"These mantras have served as my guideposts as I’ve faced decisions both large and small. They have become my essential truths. I’ve written them with the hope that they will be carried forward, shared with others, and adopted in ways that will help you in your own journey as well."
We’ve all read books by accomplished individuals who tell their impressive stories in a way that basically comes across as “you really should be more like me.”
In The Promise of a Pencil, Adam Braun has an equally impressive story. At the age of twenty-four, he left a promising career in finance to start a “for-purpose” organization called Pencils of Promise, which builds schools and provides education throughout the world.
Braun, however, tells his story without any “be like me” braggadocio. Instead, he adopts a much more actionable, “be who you can become” tone.
He does this by introducing each of the book’s thirty chapters with the mantra that helped him through that stage of his life. For example, he frames the chapter describing his parents’ influence with the mantra he learned from his father: “why be normal.”
This technique encouraged me as a reader to adapt these mantras to my own story or articulate new ones that help me find my purpose. To borrow one of Braun’s mantras, the book motivates readers to “speak the language of the person you want to become.”
The Big Idea
Leaders forge into the unknown so others can follow
"Joel showed me the essence of leadership by forging into the unknown so that others could follow. He taught me to approach each new person I met with the dignity he or she deserves."
In the sixth chapter, Braun shares one of the most influential stories in his ultimate decision to start Pencils of Promise. While backpacking in Central and South America, he met Joel Puac, a Guatemalan man in his mid-forties, who wanted to learn and teach English so badly he invited Braun to his remote mountain village.
After listening to the man’s dream of educating his children and grandchildren, Braun traveled to that village and read aloud into “an old-school cassette recorder” the only book that Joel owned, a Christian Bible.
As he watched Joel “forge into the unknown” of language study against all odds, Braun came to understand that the essence of leadership is seeking a better future rather than merely observing present obstacles.
Appropriately, the mantra Braun uses to title this chapter is “tourists see, travelers seek.”
Insight #1
Re-create your reputation every day
"I assumed I could coast into the next phase based solely on my previous accomplishments. In truth we re-create our reputation every day. Journalists with thirty years of credibility have washed their careers down the drain with one plagiarized paragraph. I soiled months of good work with one lazy night."

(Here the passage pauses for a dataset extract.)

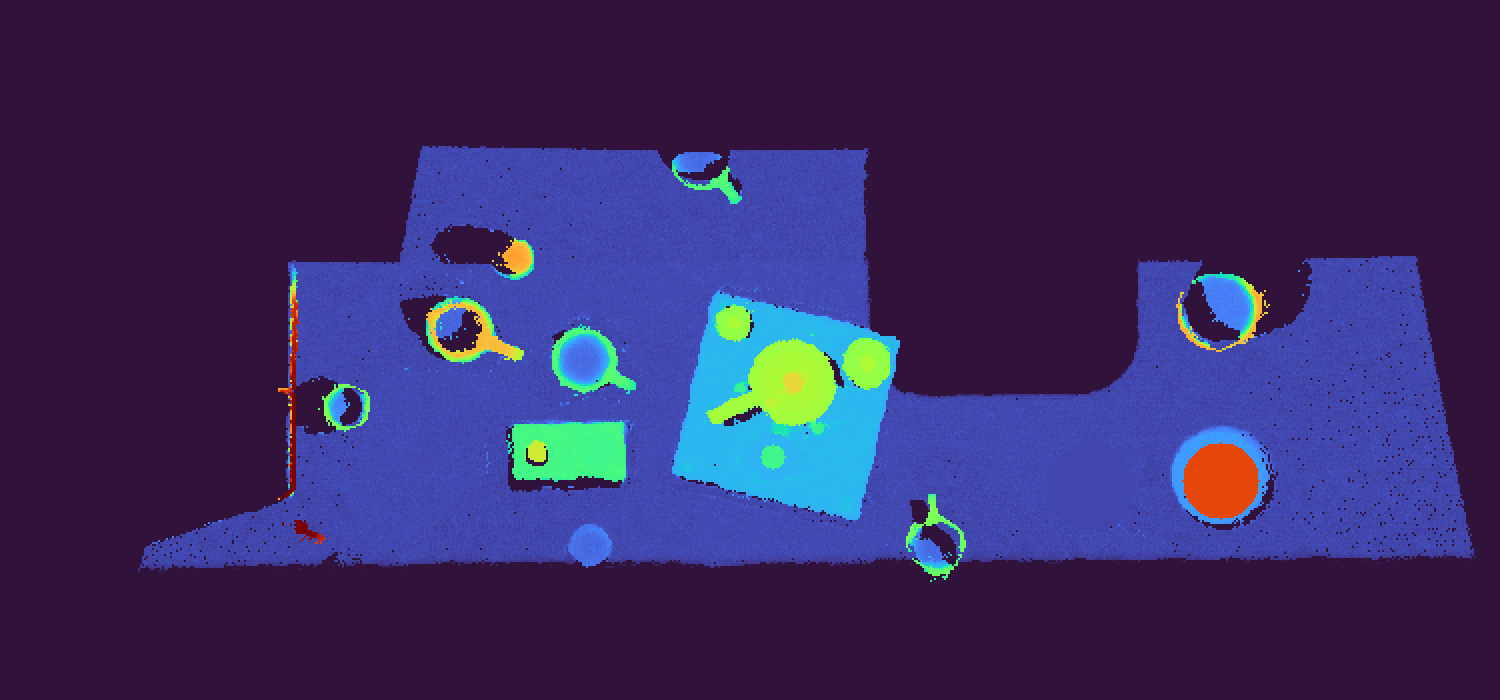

By the tenth chapter, Braun has reached a low point in his narrative. On the fast track to a successful finance career, he desperately needed a promotion to qualify for an extended leave that would allow him to make Pencils of Promise a viable organization.
Unfortunately, he tried to do too much at the same time. On one particular evening, he shortchanged a presentation for his employer because he was late to a Pencils of Promise fundraiser. His supervisor, who only knew him from this project, unapologetically blocked his path to promotion and Braun had a much more difficult time eventually securing it.
Braun’s response to these events provides another actionable insight: Practice humility over hubris. Instead of lashing out at his supervisor, he praises him in this chapter for showing him that we must re-create reputations every day.
Insight #2
Make your life a story worth telling
"I realized that I needed to live a life that reflected the themes of the stories I wanted to one day tell, and when I veered off that path later on, it was time to make a change. Regardless of age or status, if you’re not satisfied with the path you’re on, it’s time to rewrite your future."
Again, Adam Braun’s primary focus is not to have us make our stories identical to his. Instead, he encourages us to make our individual narratives distinctive. To do so, he provides the following advice “for anyone going through a restless period in life”:
- Start with an ambitious, but attainable goal. Braun’s initial vision was to build a single school.
- Change the subjects of your daily conversation. Instead of talking about the life you’re currently living, speak the language of the person you’re becoming.
- Realize the time is now. Braun believes “the world has too many problems and you’re way too smart and capable to not help tackle them.”
In the end, we decide whether we make a positive or negative impact on the world. When Braun speaks of the extraordinary story waiting to unfold in each of us, I’m reminded of the final sentence in Tolstoy’s Anna Karenina: “My life now, my whole life apart from anything that can happen to me, every minute of it is no more meaningless, as it was before, but it has the positive meaning of goodness, which I have the power to put into it.”